Reisterrassen auf den PhilippinenNew York (epo.de). – Rund 600.000 genetische Muster von Nahrungs- und Futterpflanzen aus internationalen Agrarforschungszentren stehen Bauern, Pflanzenzüchtern und Wissenschaftlern künftig kostenlos zur Verfügung. Dies regele jetzt ein internationaler Vertrag unter der Aufsicht der Welternährungsorganisation FAO, teilten die Vereinten Nationen in New York mit.

Das internationale Abkommen, das den offenen Zugang zu den pflanzengenetischen Ressourcen vorsieht, ist nach Angaben der Vereinten Nationen auch deshalb wichtig, weil die landwirtschaftliche Artenvielfalt immer mehr schwindet. Heute sei die Menschheit aufgrund der industrialisierten Landwirtschaft, wegen Umweltveränderungen und einer zunehmenden Bevölkerungsdichte bei der Kalorienversorgung über Pflanzen zu 60 Prozent von nur vier Nahrungspflanzen – Reis, Weizen, Mais und Kartoffeln – abhängig, warnte die UNO. 
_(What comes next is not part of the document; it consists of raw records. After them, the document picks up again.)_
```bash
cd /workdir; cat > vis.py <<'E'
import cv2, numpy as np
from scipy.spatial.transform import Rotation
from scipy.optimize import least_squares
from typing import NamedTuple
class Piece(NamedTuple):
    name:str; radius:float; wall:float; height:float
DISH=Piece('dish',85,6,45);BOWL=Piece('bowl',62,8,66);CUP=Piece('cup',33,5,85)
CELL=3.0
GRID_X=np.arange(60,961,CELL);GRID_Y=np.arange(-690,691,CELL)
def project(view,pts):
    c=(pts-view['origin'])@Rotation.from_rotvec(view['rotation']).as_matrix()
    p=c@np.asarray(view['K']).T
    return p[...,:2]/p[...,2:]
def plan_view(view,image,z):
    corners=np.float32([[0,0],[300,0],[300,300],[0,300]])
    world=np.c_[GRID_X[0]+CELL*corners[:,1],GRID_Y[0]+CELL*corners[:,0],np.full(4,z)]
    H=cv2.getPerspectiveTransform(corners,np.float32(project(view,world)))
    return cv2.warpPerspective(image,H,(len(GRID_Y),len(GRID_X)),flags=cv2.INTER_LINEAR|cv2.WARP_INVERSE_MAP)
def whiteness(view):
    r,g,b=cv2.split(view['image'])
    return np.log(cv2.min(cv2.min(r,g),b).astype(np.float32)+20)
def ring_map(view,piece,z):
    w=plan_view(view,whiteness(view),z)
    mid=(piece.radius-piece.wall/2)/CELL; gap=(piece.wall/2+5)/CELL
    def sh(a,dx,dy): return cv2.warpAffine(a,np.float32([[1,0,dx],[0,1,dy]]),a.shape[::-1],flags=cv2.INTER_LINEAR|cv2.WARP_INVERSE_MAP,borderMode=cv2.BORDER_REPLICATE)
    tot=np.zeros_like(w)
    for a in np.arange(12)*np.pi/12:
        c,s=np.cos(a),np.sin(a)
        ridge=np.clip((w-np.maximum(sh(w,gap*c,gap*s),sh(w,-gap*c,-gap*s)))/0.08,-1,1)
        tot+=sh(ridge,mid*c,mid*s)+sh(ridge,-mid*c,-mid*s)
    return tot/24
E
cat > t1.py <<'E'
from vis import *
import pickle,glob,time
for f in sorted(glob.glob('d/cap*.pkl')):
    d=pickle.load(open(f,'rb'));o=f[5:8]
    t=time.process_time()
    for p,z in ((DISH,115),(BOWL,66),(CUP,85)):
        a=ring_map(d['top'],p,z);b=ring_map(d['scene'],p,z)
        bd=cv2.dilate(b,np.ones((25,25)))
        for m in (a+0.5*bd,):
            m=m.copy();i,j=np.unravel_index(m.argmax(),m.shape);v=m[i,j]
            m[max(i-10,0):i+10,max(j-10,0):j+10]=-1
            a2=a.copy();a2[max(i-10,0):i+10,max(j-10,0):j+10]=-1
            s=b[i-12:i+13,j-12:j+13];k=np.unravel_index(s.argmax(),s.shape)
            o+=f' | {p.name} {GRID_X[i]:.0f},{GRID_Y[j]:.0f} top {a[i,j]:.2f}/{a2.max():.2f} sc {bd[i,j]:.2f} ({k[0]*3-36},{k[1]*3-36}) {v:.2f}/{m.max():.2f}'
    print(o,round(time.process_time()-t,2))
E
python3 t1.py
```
FAO-Generaldirektor Jacques Diouf sagte, der internationale Vertrag erlaube Bauern, Pflanzenzüchtern und Forschern, auf die Genressourcen zuzugreifen, um mit Entwicklungen wie dem Klimawandel, dem steigenden Nahrungsbedarf einer wachsenden Weltbevölkerung, Planzenkrankheiten und -seuchen fertig zu werden. Das Abkommen wurde zwischen den Internationalen Agrarforschungszentren und der Verwaltungsbehörde des Internationalen Vertrages über pflanzengenetische Ressourcen für Ernährung und Landwirtschaft geschlossen, der im Juni 2004 unter der Ägide der FAO in Kraft getreten war.